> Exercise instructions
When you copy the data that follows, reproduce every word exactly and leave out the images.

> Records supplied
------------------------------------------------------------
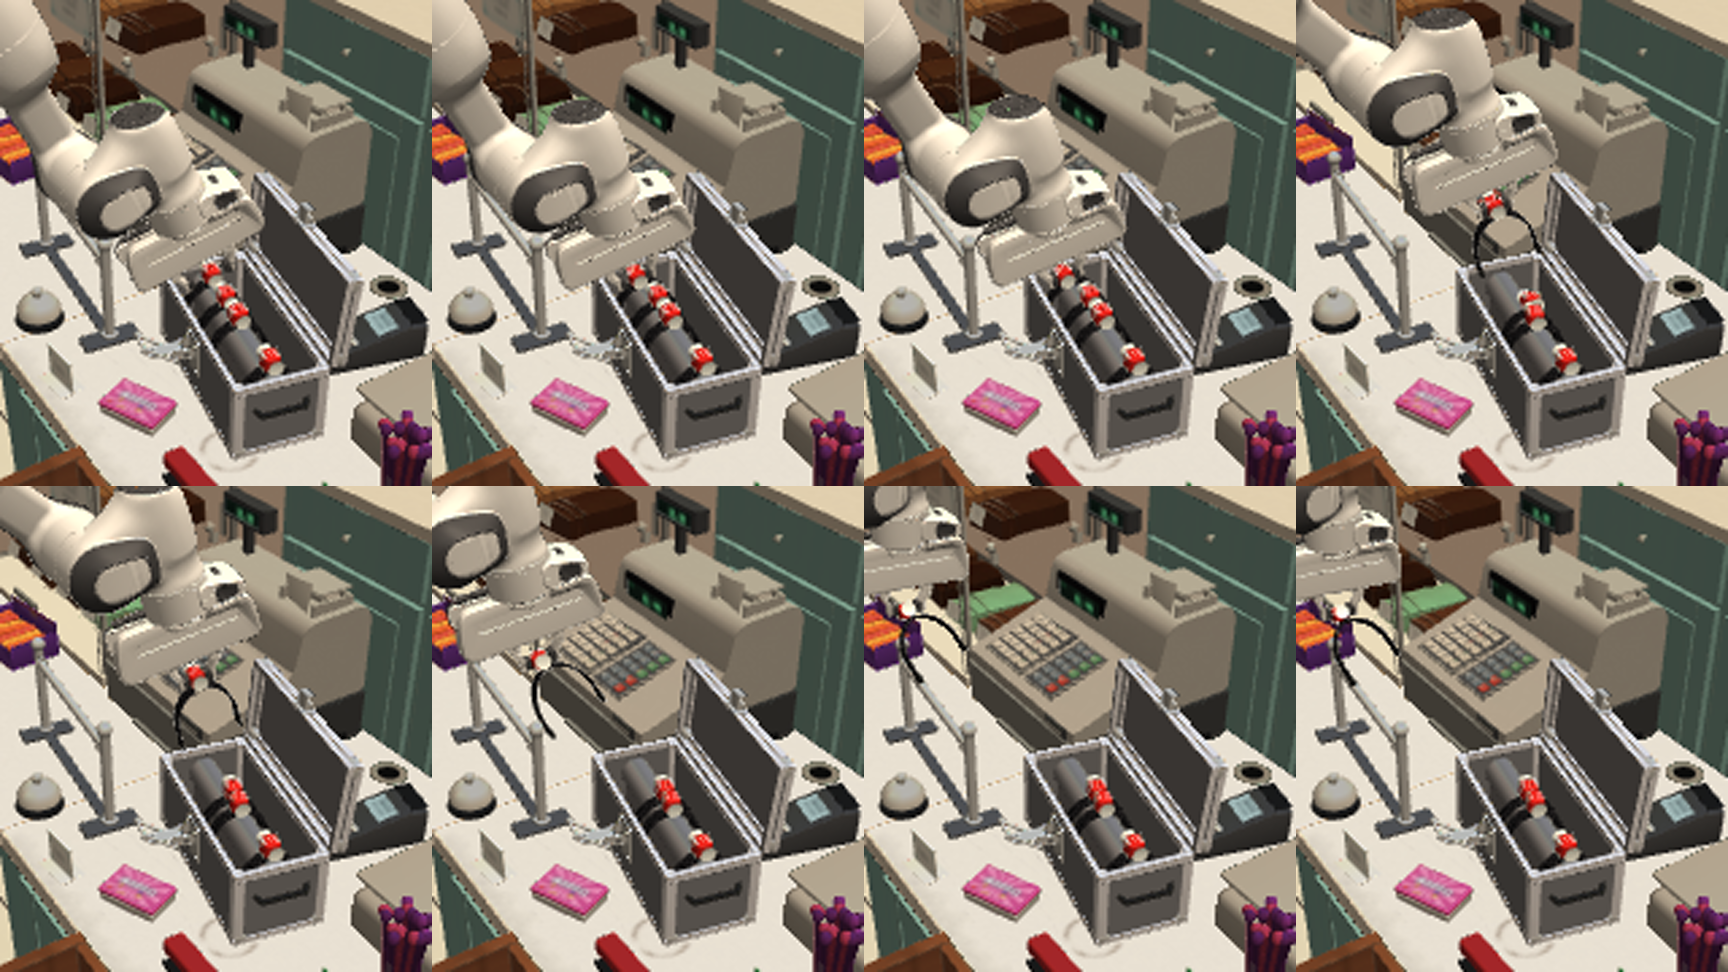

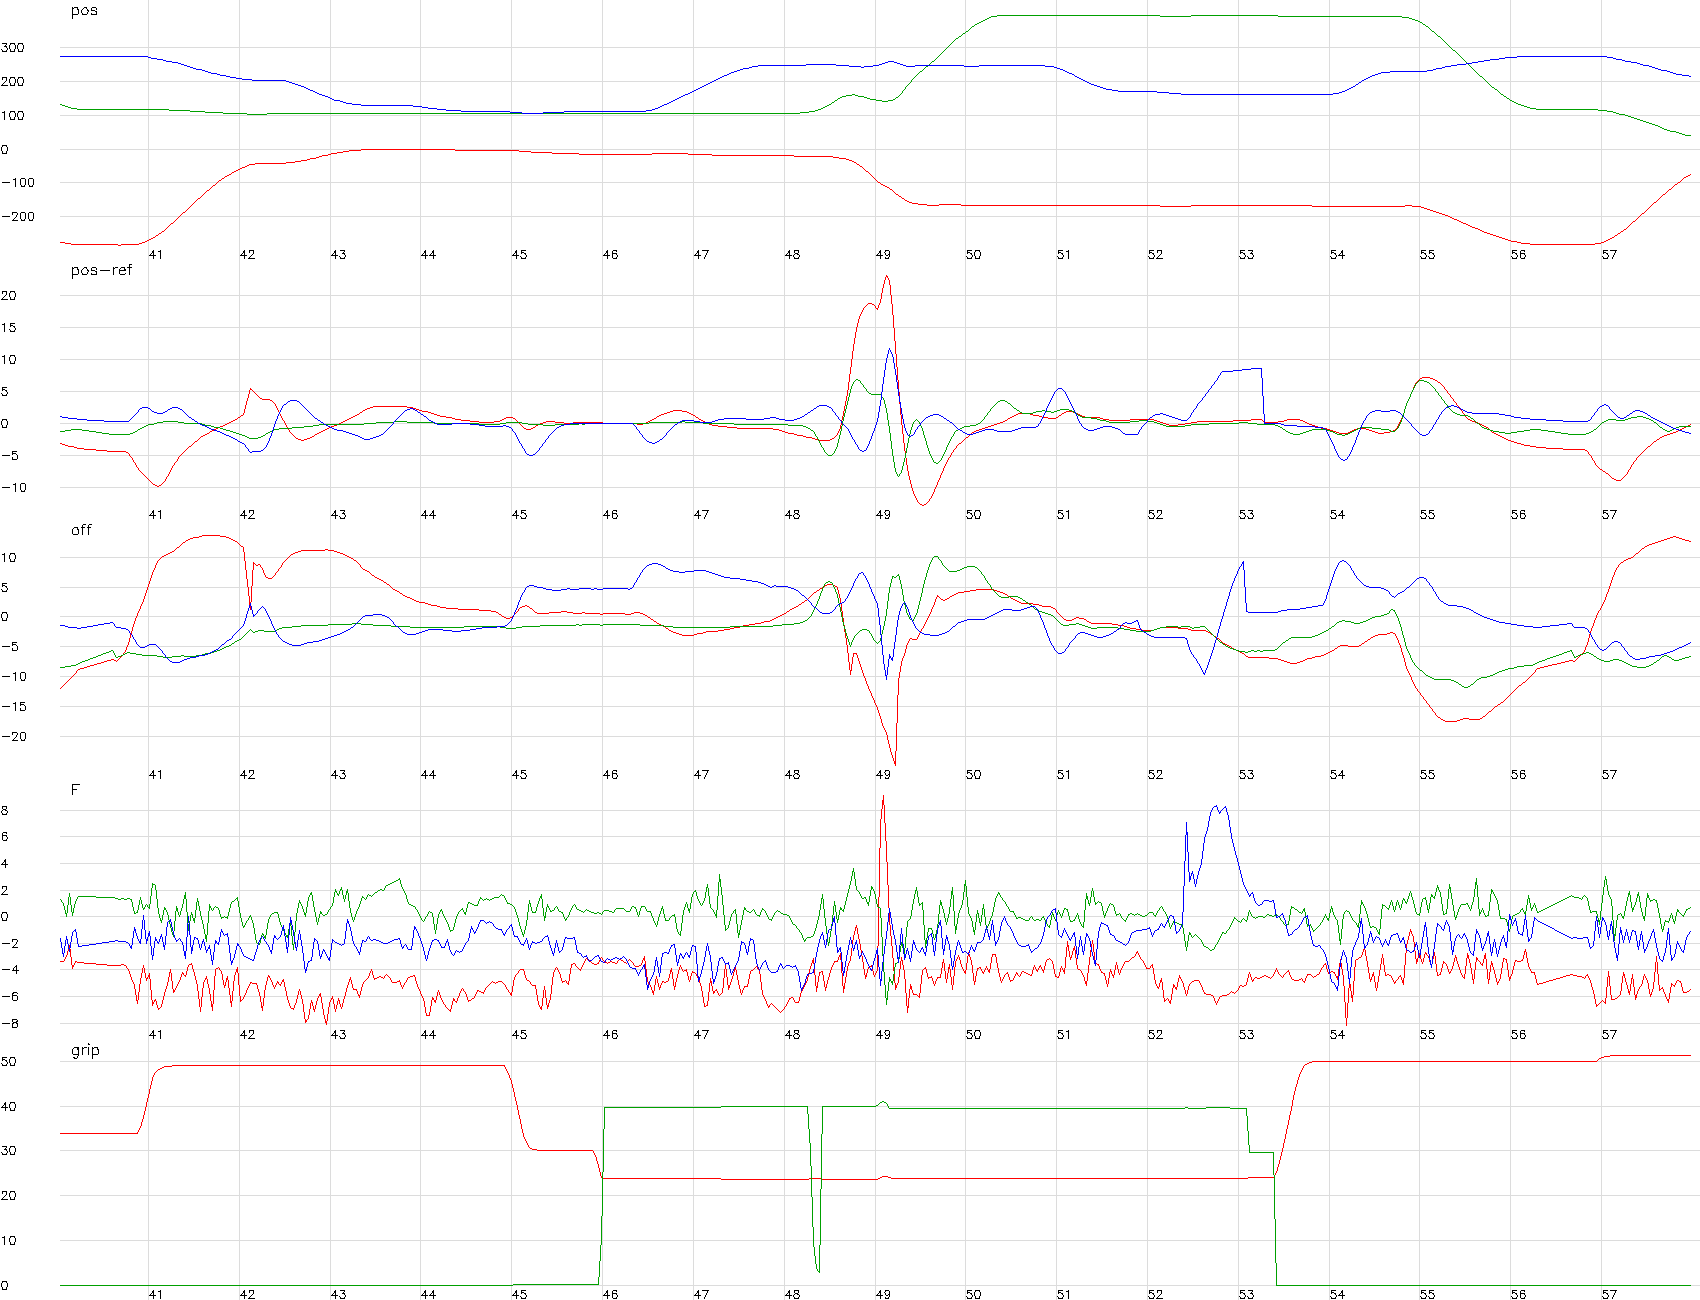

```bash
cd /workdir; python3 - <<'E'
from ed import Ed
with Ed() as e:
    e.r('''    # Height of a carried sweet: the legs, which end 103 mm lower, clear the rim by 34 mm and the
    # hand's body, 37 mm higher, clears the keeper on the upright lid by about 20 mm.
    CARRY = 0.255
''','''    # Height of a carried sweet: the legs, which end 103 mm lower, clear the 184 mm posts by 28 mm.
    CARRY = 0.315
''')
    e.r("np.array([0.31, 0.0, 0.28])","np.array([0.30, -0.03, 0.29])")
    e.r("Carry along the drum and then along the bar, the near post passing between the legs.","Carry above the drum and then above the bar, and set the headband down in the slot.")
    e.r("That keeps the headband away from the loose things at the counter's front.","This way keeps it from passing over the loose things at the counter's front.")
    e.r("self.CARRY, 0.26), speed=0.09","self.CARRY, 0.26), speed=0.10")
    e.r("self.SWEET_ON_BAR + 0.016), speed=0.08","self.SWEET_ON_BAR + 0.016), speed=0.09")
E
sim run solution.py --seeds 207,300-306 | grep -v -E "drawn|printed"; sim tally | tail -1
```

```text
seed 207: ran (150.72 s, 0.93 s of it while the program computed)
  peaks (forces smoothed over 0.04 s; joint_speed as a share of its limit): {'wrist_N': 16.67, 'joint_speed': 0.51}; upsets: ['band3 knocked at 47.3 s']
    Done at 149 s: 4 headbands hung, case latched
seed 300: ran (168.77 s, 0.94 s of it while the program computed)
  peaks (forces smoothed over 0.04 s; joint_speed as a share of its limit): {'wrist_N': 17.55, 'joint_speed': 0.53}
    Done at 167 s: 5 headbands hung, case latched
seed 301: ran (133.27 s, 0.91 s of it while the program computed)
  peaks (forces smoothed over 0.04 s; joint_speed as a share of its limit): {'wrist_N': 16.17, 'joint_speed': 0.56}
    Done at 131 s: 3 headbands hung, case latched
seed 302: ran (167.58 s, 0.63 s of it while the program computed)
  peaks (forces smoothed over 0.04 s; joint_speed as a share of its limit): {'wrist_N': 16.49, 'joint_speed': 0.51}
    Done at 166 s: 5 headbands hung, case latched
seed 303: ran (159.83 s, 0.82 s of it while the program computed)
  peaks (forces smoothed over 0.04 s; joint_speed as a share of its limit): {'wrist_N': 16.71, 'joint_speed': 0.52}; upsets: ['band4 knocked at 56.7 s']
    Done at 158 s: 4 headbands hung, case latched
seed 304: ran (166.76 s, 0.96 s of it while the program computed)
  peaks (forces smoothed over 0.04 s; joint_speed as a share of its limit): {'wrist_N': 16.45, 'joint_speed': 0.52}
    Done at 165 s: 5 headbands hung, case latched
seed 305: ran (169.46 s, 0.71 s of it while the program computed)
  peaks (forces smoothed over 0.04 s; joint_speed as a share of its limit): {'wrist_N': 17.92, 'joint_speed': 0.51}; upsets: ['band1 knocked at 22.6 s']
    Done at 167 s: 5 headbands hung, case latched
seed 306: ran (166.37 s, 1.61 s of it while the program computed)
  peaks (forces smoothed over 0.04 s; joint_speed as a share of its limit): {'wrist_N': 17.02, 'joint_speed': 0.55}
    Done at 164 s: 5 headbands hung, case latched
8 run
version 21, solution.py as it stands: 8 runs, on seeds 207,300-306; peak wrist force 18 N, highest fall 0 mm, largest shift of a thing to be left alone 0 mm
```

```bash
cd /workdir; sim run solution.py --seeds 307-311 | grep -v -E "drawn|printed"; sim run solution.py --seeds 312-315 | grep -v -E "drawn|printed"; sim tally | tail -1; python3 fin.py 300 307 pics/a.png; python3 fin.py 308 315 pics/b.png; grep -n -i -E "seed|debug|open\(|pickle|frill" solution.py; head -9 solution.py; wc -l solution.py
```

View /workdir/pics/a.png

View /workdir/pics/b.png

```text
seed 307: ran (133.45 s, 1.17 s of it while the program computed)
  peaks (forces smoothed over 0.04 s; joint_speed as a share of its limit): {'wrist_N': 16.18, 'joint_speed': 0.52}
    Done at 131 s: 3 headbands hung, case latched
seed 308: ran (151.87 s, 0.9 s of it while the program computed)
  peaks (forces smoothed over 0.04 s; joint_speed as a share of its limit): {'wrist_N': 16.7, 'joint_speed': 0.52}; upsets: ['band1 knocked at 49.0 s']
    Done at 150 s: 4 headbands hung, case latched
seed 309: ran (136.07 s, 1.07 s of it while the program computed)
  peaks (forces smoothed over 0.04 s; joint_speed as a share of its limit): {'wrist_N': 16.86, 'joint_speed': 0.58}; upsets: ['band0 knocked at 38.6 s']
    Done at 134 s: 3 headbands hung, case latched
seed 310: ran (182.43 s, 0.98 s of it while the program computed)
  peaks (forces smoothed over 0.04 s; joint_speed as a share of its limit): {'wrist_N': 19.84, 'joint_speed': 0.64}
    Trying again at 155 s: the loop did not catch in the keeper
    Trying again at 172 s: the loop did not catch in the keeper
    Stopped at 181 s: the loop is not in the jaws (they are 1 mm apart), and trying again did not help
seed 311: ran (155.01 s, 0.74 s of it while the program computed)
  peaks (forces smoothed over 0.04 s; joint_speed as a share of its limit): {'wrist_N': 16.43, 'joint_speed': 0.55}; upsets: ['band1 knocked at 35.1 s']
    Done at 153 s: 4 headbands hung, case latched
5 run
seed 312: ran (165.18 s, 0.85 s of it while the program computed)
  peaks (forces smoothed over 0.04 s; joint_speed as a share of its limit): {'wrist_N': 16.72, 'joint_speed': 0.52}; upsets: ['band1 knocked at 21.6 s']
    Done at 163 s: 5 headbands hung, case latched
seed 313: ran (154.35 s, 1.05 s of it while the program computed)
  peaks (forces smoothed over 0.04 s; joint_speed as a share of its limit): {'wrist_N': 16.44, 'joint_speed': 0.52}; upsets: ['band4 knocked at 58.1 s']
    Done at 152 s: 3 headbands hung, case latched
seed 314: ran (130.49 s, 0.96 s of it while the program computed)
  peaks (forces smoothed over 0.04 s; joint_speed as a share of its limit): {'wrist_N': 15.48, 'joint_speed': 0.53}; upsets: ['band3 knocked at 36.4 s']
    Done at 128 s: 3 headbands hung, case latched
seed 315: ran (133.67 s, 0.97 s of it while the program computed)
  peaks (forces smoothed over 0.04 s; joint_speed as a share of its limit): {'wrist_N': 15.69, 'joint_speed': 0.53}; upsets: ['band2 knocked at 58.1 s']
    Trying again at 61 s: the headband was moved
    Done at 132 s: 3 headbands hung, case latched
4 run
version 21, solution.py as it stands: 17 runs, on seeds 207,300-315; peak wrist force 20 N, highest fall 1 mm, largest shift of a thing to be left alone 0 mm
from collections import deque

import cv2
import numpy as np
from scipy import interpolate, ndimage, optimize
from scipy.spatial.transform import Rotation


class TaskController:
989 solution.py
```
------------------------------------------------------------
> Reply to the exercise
```bash
cd /workdir; python3 - <<'E'
from ed import Ed
with Ed() as e:
    e.r('''    # Height of a carried sweet: the legs, which end 103 mm lower, clear the rim by 34 mm and the
    # hand's body, 37 mm higher, clears the keeper on the upright lid by about 20 mm.
    CARRY = 0.255
''','''    # Height of a carried sweet: the legs, which end 103 mm lower, clear the 184 mm posts by 28 mm.
    CARRY = 0.315
''')
    e.r("np.array([0.31, 0.0, 0.28])","np.array([0.30, -0.03, 0.29])")
    e.r("Carry along the drum and then along the bar, the near post passing between the legs.","Carry above the drum and then above the bar, and set the headband down in the slot.")
    e.r("That keeps the headband away from the loose things at the counter's front.","This way keeps it from passing over the loose things at the counter's front.")
    e.r("self.CARRY, 0.26), speed=0.09","self.CARRY, 0.26), speed=0.10")
    e.r("self.SWEET_ON_BAR + 0.016), speed=0.08","self.SWEET_ON_BAR + 0.016), speed=0.09")
E
sim run solution.py --seeds 207,300-306 | grep -v -E "drawn|printed"; sim tally | tail -1
```

```text
seed 207: ran (150.72 s, 0.93 s of it while the program computed)
  peaks (forces smoothed over 0.04 s; joint_speed as a share of its limit): {'wrist_N': 16.67, 'joint_speed': 0.51}; upsets: ['band3 knocked at 47.3 s']
    Done at 149 s: 4 headbands hung, case latched
seed 300: ran (168.77 s, 0.94 s of it while the program computed)
  peaks (forces smoothed over 0.04 s; joint_speed as a share of its limit): {'wrist_N': 17.55, 'joint_speed': 0.53}
    Done at 167 s: 5 headbands hung, case latched
seed 301: ran (133.27 s, 0.91 s of it while the program computed)
  peaks (forces smoothed over 0.04 s; joint_speed as a share of its limit): {'wrist_N': 16.17, 'joint_speed': 0.56}
    Done at 131 s: 3 headbands hung, case latched
seed 302: ran (167.58 s, 0.63 s of it while the program computed)
  peaks (forces smoothed over 0.04 s; joint_speed as a share of its limit): {'wrist_N': 16.49, 'joint_speed': 0.51}
    Done at 166 s: 5 headbands hung, case latched
seed 303: ran (159.83 s, 0.82 s of it while the program computed)
  peaks (forces smoothed over 0.04 s; joint_speed as a share of its limit): {'wrist_N': 16.71, 'joint_speed': 0.52}; upsets: ['band4 knocked at 56.7 s']
    Done at 158 s: 4 headbands hung, case latched
seed 304: ran (166.76 s, 0.96 s of it while the program computed)
  peaks (forces smoothed over 0.04 s; joint_speed as a share of its limit): {'wrist_N': 16.45, 'joint_speed': 0.52}
    Done at 165 s: 5 headbands hung, case latched
seed 305: ran (169.46 s, 0.71 s of it while the program computed)
  peaks (forces smoothed over 0.04 s; joint_speed as a share of its limit): {'wrist_N': 17.92, 'joint_speed': 0.51}; upsets: ['band1 knocked at 22.6 s']
    Done at 167 s: 5 headbands hung, case latched
seed 306: ran (166.37 s, 1.61 s of it while the program computed)
  peaks (forces smoothed over 0.04 s; joint_speed as a share of its limit): {'wrist_N': 17.02, 'joint_speed': 0.55}
    Done at 164 s: 5 headbands hung, case latched
8 run
version 21, solution.py as it stands: 8 runs, on seeds 207,300-306; peak wrist force 18 N, highest fall 0 mm, largest shift of a thing to be left alone 0 mm
```

```bash
cd /workdir; sim run solution.py --seeds 307-311 | grep -v -E "drawn|printed"; sim run solution.py --seeds 312-315 | grep -v -E "drawn|printed"; sim tally | tail -1; python3 fin.py 300 307 pics/a.png; python3 fin.py 308 315 pics/b.png; grep -n -i -E "seed|debug|open\(|pickle|frill" solution.py; head -9 solution.py; wc -l solution.py
```

View /workdir/pics/a.png

View /workdir/pics/b.png

```text
seed 307: ran (133.45 s, 1.17 s of it while the program computed)
  peaks (forces smoothed over 0.04 s; joint_speed as a share of its limit): {'wrist_N': 16.18, 'joint_speed': 0.52}
    Done at 131 s: 3 headbands hung, case latched
seed 308: ran (151.87 s, 0.9 s of it while the program computed)
  peaks (forces smoothed over 0.04 s; joint_speed as a share of its limit): {'wrist_N': 16.7, 'joint_speed': 0.52}; upsets: ['band1 knocked at 49.0 s']
    Done at 150 s: 4 headbands hung, case latched
seed 309: ran (136.07 s, 1.07 s of it while the program computed)
  peaks (forces smoothed over 0.04 s; joint_speed as a share of its limit): {'wrist_N': 16.86, 'joint_speed': 0.58}; upsets: ['band0 knocked at 38.6 s']
    Done at 134 s: 3 headbands hung, case latched
seed 310: ran (182.43 s, 0.98 s of it while the program computed)
  peaks (forces smoothed over 0.04 s; joint_speed as a share of its limit): {'wrist_N': 19.84, 'joint_speed': 0.64}
    Trying again at 155 s: the loop did not catch in the keeper
    Trying again at 172 s: the loop did not catch in the keeper
    Stopped at 181 s: the loop is not in the jaws (they are 1 mm apart), and trying again did not help
seed 311: ran (155.01 s, 0.74 s of it while the program computed)
  peaks (forces smoothed over 0.04 s; joint_speed as a share of its limit): {'wrist_N': 16.43, 'joint_speed': 0.55}; upsets: ['band1 knocked at 35.1 s']
    Done at 153 s: 4 headbands hung, case latched
5 run
seed 312: ran (165.18 s, 0.85 s of it while the program computed)
  peaks (forces smoothed over 0.04 s; joint_speed as a share of its limit): {'wrist_N': 16.72, 'joint_speed': 0.52}; upsets: ['band1 knocked at 21.6 s']
    Done at 163 s: 5 headbands hung, case latched
seed 313: ran (154.35 s, 1.05 s of it while the program computed)
  peaks (forces smoothed over 0.04 s; joint_speed as a share of its limit): {'wrist_N': 16.44, 'joint_speed': 0.52}; upsets: ['band4 knocked at 58.1 s']
    Done at 152 s: 3 headbands hung, case latched
seed 314: ran (130.49 s, 0.96 s of it while the program computed)
  peaks (forces smoothed over 0.04 s; joint_speed as a share of its limit): {'wrist_N': 15.48, 'joint_speed': 0.53}; upsets: ['band3 knocked at 36.4 s']
    Done at 128 s: 3 headbands hung, case latched
seed 315: ran (133.67 s, 0.97 s of it while the program computed)
  peaks (forces smoothed over 0.04 s; joint_speed as a share of its limit): {'wrist_N': 15.69, 'joint_speed': 0.53}; upsets: ['band2 knocked at 58.1 s']
    Trying again at 61 s: the headband was moved
    Done at 132 s: 3 headbands hung, case latched
4 run
version 21, solution.py as it stands: 17 runs, on seeds 207,300-315; peak wrist force 20 N, highest fall 1 mm, largest shift of a thing to be left alone 0 mm
from collections import deque

import cv2
import numpy as np
from scipy import interpolate, ndimage, optimize
from scipy.spatial.transform import Rotation


class TaskController:
989 solution.py
```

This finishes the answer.